第22回 空間と行動のモデリング:相関の始原と展開を考える
2016年4月30日(土)1100-1500
東京大学本郷キャンパス 工学部1号館4階 セミナーA
11:00-12:00:日下部 貴彦(東京大学)
空間行動の観測自動化に向けた諸課題といくつかの実装提案
議事録
交通系ICカードの普及やETC2.0などにより,交通行動に関わるデータが膨大になりつつある.PT調査など分析者が能動的に取得するデータとは異なり,このような受動的なデータはそのままでは利用機会を喪失しかねない.そこで,まず商用車のプローブデータを使い,簡便に分析を行えるような処理方法や分析手法を検討した.また,PP調査での被験者の回答負荷を下げるべく,行動推定・質問・学習しながら観測するinteractive PPを開発しようと試みている.
12:30-13:00:近松 京介(東京大学)
Levy過程と空間相関問題
議事録
従来の目的地選択モデルでは,ゾーン間の相関の強さは意思決定地点に寄らず一定と仮定している.しかし,人間の認知を考えると,近い目的地は離散的に捉え,遠い目的地ほど集約されて(相関が強く)捉えているように思われる.そこで,NLモデルにおいて選択肢間の相関の強さを表すスケールパラメータを,意思決定地点からそのネストまでの距離によって構造化し,構造化に関わるパラメータαを推定することを試みた.推定結果より,人が空間を個別に選択肢として認知できる距離には閾値があるということがわかった.
13:00-13:30:山下 良久(社会システム)
鉄道需要予測と空間相関問題
議事録
鉄道に関する長期計画を策定する際の需要予測において,経路の相関をどう表現するかがかつての課題として挙げられていた.この問題に関して,2000年には構造化プロビットモデルによって経路の相関を表現することが可能となった.これは,誤差項を経路の長さに依存する誤差と経路に固有の誤差に分解して表したモデルであり,実際に予測制度の向上が確認された.今後は,駅内の空間改変と列車遅延・駅構内混雑の影響を評価することが求められるが,その際には乗車位置や降車位置等を含めて経路として表現することが必要となる.その場合,築地経路が膨大となってしまう.
13:30-14:15:瀬谷 創(神戸大学)
離散的空間相関の記述と交通行動分析への展開
議事録
ガソリンスタンドの空間競争と撤退行動をモデル化する際,空間競争の項をゲーム理論/社会的相互作用のフレームで考える場合と空間計量経済学のフレームで考える場合の2つのモデルを作り,それぞれを推定して考察した.その結果,両者の結果にほとんど差異が見られないことがわかった.また,場所によって地価の回帰係数が異なるという性質を扱うため,不動産市場をセグメンテーションし,場所によって回帰係数を可変とするモデルを提案した.結果として,GWRモデルに対する提案モデルの優位性を確認した.

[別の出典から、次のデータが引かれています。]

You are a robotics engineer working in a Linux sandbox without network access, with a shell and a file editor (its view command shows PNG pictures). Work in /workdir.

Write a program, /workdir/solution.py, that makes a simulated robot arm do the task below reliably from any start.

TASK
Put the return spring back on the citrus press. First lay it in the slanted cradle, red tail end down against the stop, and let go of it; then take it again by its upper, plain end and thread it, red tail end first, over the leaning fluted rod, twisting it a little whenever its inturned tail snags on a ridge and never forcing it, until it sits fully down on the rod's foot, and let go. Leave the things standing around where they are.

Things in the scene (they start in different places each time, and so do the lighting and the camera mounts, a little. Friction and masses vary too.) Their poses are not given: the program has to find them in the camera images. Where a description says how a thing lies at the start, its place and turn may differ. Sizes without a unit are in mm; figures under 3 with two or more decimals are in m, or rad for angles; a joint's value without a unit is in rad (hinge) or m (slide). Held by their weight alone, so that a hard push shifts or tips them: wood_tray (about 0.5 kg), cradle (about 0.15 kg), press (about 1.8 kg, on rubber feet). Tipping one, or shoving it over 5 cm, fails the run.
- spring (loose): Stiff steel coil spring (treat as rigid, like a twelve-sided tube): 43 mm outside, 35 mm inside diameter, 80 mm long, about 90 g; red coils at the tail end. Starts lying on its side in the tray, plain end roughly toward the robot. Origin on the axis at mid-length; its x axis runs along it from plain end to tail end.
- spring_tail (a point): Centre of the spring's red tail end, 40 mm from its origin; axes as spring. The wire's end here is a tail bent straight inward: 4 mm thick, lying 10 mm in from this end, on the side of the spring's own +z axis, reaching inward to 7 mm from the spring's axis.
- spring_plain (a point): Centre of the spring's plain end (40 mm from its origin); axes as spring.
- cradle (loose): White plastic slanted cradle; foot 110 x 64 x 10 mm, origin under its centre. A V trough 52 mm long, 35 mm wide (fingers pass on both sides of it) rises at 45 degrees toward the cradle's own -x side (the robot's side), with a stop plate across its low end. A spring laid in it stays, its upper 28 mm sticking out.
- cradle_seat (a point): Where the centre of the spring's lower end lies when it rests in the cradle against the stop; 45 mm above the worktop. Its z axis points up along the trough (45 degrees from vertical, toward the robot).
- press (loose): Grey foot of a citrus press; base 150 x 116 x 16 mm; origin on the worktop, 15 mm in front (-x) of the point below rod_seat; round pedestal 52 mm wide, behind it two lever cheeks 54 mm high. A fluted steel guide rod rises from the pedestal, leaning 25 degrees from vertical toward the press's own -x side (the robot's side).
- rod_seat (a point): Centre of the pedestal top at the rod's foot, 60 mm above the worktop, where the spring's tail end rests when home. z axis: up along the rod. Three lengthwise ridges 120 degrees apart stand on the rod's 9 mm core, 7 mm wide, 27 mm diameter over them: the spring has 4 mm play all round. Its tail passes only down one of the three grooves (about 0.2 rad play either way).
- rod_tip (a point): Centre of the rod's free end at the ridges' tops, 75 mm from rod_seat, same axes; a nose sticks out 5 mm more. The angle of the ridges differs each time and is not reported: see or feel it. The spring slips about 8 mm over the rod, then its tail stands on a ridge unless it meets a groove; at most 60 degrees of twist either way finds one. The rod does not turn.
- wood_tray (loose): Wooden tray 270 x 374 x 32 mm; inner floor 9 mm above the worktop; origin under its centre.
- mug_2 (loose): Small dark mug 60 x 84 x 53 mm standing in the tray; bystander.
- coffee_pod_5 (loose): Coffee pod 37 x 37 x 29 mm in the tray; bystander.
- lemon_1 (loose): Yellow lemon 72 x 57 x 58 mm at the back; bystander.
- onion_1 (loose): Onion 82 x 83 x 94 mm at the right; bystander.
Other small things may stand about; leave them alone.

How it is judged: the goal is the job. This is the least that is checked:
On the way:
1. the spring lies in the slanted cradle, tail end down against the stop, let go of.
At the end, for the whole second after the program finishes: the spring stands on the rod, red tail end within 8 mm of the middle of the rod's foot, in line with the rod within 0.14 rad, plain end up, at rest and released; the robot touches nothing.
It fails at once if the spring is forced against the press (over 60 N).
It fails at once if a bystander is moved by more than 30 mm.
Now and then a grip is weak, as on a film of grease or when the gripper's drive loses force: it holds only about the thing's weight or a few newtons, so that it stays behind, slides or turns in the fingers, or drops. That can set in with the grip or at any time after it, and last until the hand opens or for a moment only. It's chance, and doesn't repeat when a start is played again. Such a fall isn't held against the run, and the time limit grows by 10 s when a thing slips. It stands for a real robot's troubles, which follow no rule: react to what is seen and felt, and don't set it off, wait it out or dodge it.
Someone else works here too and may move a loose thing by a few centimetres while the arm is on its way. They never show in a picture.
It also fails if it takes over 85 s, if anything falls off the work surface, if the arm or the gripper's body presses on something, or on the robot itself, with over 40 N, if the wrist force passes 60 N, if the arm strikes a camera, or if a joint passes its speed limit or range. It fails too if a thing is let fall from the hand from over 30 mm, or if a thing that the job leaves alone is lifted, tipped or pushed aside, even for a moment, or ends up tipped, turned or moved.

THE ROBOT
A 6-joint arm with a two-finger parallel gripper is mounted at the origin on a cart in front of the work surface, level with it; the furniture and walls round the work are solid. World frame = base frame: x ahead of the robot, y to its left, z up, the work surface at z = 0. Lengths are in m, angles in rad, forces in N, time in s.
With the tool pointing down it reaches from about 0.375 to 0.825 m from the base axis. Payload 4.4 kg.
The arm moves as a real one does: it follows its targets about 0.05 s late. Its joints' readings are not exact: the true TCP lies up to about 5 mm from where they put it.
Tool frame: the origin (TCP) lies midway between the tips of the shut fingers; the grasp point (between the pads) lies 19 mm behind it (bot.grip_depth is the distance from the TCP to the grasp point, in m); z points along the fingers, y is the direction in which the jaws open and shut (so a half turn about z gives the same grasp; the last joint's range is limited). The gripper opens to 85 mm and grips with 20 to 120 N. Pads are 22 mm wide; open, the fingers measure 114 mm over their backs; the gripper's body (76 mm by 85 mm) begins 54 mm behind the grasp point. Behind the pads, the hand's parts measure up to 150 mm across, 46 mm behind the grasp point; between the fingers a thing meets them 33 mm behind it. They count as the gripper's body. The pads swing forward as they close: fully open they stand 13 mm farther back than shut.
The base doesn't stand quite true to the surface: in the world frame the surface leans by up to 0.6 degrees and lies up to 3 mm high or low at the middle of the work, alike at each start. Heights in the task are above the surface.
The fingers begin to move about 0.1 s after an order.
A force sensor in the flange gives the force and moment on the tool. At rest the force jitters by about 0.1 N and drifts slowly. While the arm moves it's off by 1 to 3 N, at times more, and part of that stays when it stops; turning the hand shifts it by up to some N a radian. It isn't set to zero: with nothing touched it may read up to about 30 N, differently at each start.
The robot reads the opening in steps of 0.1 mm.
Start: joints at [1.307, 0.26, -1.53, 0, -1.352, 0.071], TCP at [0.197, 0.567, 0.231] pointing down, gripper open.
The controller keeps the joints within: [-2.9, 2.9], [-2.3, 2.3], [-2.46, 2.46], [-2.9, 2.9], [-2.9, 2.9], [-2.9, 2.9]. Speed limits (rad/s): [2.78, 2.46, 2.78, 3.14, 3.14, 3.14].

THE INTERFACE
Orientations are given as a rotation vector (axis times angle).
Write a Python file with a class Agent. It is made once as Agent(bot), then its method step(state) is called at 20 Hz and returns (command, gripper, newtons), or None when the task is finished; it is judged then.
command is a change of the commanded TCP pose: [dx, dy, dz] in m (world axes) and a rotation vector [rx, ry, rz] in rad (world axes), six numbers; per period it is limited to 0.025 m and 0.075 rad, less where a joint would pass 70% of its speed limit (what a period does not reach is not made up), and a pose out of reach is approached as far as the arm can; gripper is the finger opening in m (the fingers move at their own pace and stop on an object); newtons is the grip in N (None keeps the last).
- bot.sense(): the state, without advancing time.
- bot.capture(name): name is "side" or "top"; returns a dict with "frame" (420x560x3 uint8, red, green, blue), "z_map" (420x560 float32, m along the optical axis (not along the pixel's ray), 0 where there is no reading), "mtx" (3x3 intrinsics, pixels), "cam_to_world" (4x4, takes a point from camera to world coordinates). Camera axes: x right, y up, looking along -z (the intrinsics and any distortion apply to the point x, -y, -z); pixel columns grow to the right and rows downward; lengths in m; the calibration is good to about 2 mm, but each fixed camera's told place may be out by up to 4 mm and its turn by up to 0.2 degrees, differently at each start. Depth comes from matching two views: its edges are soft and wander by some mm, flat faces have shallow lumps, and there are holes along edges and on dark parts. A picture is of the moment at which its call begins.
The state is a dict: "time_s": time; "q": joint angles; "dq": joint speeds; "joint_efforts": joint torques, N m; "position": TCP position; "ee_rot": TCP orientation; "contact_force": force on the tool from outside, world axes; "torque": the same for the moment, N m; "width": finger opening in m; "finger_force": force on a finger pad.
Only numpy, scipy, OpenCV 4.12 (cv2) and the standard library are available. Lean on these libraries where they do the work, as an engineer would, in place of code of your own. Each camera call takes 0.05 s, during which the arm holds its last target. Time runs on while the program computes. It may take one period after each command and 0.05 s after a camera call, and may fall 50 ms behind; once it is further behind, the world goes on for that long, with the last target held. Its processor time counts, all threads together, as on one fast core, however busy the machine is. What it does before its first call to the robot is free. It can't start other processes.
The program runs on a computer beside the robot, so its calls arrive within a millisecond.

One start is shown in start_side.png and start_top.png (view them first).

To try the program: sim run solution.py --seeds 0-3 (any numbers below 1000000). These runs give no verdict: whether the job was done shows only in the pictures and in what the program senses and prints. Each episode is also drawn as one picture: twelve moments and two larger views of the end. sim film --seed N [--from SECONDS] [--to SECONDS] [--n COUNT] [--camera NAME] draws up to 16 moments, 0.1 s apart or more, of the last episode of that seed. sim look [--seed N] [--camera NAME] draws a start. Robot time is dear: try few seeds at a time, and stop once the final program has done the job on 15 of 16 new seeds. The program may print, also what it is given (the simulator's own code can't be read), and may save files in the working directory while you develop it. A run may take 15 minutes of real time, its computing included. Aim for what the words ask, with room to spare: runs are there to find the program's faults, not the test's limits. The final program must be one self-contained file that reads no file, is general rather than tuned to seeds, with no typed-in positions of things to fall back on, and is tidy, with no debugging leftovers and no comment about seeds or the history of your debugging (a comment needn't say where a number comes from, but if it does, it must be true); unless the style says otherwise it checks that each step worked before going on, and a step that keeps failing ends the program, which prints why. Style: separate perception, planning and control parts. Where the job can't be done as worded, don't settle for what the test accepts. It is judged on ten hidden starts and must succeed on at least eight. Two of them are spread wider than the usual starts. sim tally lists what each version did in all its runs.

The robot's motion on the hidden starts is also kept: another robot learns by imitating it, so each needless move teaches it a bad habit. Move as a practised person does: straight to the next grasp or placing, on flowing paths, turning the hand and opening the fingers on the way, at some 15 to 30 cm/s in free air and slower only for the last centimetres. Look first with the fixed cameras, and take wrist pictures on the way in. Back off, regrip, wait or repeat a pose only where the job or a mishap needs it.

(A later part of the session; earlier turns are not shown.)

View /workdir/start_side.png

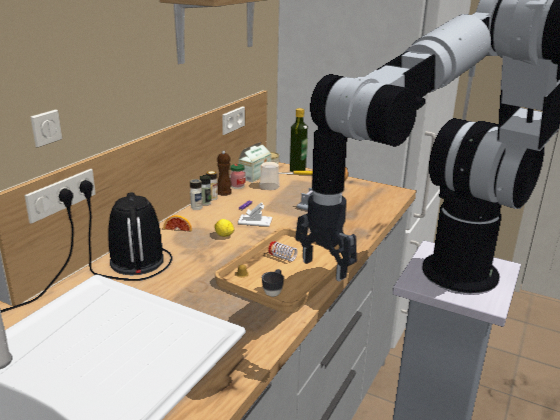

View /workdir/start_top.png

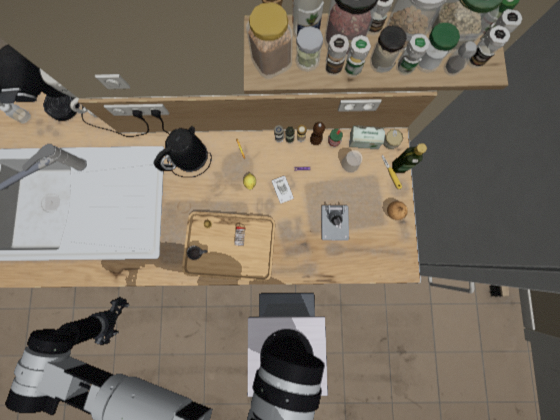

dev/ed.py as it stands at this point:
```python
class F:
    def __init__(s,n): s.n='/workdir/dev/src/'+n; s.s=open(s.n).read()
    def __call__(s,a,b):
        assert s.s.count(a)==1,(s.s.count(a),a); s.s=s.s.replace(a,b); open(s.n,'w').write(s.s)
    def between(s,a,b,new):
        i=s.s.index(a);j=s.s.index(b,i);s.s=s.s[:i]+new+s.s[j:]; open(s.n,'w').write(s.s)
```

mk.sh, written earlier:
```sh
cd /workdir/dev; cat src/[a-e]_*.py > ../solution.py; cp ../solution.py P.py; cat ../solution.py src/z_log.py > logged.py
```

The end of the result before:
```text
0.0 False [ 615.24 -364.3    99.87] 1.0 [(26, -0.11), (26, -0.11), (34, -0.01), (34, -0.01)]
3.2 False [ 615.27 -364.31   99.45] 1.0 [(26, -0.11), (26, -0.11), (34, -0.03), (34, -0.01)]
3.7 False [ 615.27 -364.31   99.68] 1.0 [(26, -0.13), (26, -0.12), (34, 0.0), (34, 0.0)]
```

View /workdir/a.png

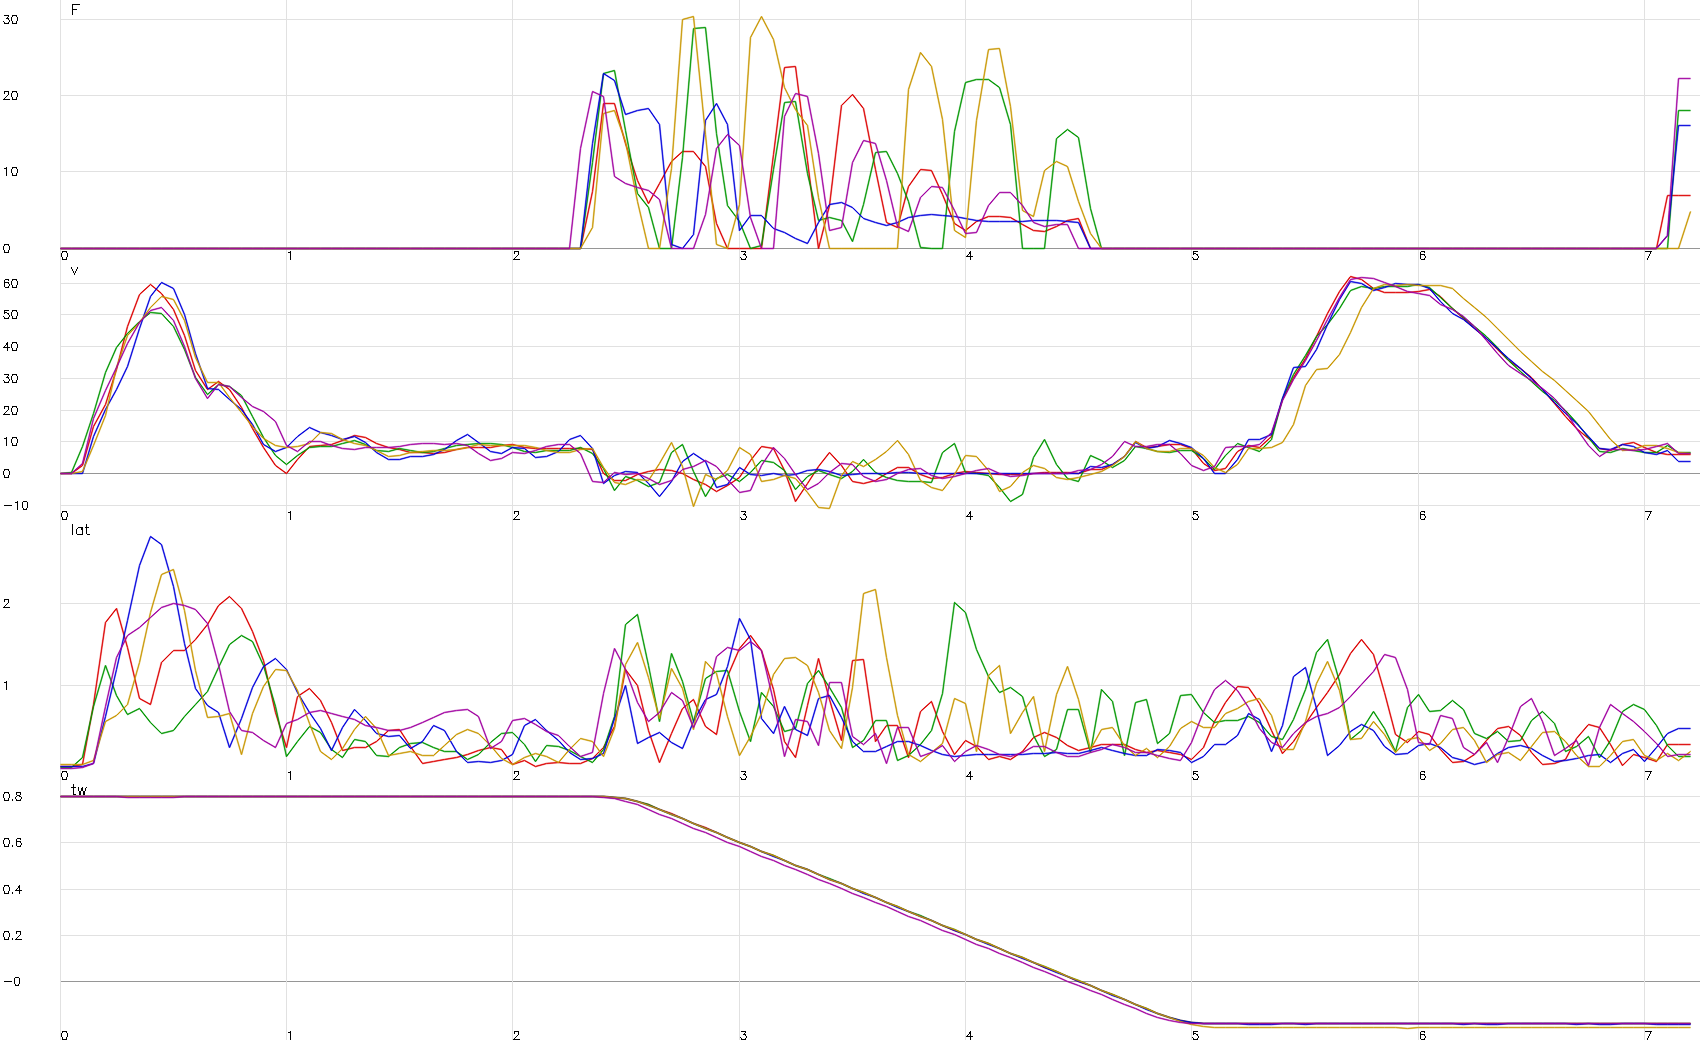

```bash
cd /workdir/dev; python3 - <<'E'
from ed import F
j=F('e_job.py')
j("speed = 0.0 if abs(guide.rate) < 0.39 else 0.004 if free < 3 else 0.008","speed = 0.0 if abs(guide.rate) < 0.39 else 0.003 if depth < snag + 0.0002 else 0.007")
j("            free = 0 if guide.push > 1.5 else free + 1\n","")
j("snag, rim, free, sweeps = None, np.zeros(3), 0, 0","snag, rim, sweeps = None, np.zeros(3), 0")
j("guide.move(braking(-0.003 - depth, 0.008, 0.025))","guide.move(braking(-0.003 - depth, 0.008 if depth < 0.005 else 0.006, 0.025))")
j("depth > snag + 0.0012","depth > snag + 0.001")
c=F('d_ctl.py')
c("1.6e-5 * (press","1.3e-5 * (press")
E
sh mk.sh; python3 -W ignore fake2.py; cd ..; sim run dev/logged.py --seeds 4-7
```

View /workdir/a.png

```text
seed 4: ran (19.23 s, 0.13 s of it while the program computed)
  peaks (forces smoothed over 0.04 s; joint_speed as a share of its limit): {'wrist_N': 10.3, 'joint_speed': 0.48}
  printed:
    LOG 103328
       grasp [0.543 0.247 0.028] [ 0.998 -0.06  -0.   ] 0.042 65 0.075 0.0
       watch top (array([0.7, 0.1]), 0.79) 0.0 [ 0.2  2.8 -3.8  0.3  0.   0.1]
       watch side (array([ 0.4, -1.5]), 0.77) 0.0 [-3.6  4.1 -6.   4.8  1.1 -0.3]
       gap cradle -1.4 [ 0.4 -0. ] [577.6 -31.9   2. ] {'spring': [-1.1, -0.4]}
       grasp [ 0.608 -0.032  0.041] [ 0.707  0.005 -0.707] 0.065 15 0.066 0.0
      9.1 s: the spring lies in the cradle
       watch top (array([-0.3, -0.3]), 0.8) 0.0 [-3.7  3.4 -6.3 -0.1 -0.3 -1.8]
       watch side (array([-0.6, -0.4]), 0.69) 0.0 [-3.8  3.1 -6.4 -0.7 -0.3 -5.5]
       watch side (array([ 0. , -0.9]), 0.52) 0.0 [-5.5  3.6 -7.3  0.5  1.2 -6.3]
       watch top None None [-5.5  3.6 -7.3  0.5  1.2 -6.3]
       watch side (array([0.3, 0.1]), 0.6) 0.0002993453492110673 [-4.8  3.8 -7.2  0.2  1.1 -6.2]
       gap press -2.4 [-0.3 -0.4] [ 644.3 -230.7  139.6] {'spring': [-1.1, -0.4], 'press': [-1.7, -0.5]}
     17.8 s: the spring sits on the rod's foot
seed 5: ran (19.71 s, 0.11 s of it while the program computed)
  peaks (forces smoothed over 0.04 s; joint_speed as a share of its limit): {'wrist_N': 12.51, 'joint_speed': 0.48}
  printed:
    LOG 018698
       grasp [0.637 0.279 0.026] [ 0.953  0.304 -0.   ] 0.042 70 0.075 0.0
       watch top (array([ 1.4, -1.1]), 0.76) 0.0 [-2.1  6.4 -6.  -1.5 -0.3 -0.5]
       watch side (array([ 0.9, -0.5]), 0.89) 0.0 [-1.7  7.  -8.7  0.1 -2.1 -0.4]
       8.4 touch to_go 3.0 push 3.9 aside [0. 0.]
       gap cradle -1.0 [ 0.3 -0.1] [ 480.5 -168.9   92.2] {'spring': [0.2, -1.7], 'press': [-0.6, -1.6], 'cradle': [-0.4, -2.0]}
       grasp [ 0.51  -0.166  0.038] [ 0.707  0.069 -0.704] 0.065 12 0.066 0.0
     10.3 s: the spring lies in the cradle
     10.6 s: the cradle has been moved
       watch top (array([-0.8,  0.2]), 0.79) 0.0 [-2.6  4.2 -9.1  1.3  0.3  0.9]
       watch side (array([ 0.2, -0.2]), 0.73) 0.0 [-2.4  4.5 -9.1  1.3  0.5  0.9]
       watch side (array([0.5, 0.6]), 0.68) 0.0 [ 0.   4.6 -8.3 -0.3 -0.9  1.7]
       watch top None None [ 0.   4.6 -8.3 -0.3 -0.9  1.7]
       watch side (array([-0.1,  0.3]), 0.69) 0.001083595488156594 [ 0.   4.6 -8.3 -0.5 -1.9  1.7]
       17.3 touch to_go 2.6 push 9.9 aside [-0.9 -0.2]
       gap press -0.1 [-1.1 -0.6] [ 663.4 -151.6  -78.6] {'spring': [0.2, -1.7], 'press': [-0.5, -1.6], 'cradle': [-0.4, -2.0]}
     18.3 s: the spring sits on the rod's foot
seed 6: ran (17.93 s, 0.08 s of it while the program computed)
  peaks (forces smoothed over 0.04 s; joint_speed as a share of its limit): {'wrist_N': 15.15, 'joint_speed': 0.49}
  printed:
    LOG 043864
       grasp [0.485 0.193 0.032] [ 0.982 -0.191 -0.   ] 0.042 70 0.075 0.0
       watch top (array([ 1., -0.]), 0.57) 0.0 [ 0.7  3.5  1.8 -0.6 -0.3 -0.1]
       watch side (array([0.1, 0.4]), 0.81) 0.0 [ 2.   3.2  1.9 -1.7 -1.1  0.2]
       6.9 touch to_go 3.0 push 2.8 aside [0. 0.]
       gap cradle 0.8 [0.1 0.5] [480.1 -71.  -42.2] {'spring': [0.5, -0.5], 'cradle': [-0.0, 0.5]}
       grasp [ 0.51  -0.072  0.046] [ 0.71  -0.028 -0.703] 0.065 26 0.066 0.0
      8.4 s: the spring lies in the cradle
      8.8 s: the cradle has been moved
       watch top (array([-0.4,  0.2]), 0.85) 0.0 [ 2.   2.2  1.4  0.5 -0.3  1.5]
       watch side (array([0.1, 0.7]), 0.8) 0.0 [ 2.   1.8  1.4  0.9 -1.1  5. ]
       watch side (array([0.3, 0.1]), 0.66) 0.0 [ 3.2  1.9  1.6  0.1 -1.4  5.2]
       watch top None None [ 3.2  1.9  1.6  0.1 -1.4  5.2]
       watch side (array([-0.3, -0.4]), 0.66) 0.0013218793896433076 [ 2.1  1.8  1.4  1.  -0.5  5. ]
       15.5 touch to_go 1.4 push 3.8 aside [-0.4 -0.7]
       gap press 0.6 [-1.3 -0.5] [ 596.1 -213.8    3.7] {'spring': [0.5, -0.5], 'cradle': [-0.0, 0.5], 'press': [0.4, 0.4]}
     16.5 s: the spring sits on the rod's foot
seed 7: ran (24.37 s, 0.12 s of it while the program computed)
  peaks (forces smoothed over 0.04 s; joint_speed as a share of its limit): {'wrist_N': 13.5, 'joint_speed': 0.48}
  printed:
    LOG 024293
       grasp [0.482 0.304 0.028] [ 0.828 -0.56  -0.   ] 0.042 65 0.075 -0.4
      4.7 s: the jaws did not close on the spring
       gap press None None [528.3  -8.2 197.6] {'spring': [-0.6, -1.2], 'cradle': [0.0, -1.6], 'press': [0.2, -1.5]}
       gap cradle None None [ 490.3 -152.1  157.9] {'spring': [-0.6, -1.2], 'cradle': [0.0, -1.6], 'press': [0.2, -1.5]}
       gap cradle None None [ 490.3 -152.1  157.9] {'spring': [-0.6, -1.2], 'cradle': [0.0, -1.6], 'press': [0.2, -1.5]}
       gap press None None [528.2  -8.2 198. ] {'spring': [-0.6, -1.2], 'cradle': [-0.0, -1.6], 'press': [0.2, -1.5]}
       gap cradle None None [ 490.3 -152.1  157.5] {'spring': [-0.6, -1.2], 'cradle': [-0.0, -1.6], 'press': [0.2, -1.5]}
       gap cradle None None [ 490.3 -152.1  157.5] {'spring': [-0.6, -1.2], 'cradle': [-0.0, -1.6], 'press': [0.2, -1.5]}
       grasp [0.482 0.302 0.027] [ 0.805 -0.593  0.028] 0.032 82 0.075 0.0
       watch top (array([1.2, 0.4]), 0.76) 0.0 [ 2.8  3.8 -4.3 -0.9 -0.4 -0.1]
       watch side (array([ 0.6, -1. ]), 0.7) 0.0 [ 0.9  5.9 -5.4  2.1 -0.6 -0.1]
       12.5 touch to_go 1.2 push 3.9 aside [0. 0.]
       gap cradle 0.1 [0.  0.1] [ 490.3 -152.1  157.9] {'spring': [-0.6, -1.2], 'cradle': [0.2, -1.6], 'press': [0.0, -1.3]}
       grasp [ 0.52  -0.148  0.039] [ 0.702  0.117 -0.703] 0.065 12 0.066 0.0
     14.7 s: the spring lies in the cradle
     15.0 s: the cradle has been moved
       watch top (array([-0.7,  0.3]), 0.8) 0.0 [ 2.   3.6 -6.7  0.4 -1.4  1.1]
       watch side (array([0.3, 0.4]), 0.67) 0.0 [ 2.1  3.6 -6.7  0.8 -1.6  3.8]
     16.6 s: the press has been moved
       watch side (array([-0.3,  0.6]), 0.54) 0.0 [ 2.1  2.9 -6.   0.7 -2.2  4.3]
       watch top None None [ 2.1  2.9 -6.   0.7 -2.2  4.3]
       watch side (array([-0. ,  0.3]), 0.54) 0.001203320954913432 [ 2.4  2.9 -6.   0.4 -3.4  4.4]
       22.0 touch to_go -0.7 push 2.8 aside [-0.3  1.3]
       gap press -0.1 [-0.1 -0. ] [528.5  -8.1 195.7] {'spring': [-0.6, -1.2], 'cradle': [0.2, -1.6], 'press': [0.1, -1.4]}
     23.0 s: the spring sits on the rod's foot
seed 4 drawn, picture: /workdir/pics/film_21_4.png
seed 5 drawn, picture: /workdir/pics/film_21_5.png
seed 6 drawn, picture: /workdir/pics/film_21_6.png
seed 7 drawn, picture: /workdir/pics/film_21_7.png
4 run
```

14:15-15:00:Giancarlos Troncoso Parady(UT)
A Cross-Nested Dynamic Logit Model of Evacuation Behavior Using Conditional Choice Probabilities: A Case Study of the Great East Japan Earthquake
議事録
「避難参加および開始時刻」と「目的地選択」に着目して津波避難行動を記述することを考える.この際,意思決定プロセスの時間的な相互作用について考慮する必要があるため動学モデルを使用する.しかし,ベルマンの最適性原理は,不確定要素の多い避難行動において不適切な仮定だと考えられるため,ある行動・場所を選択した場合の次期の避難行動の効用を考えて選択を行うというフレームを仮定し,条件付確率を用いて記述した.さらに,避難行動における最終目的は避難であると仮定し,避難を選択する場合には次期の効用を考慮しないこととして計算負荷を減らし,構築したCNLモデルの推定を行った.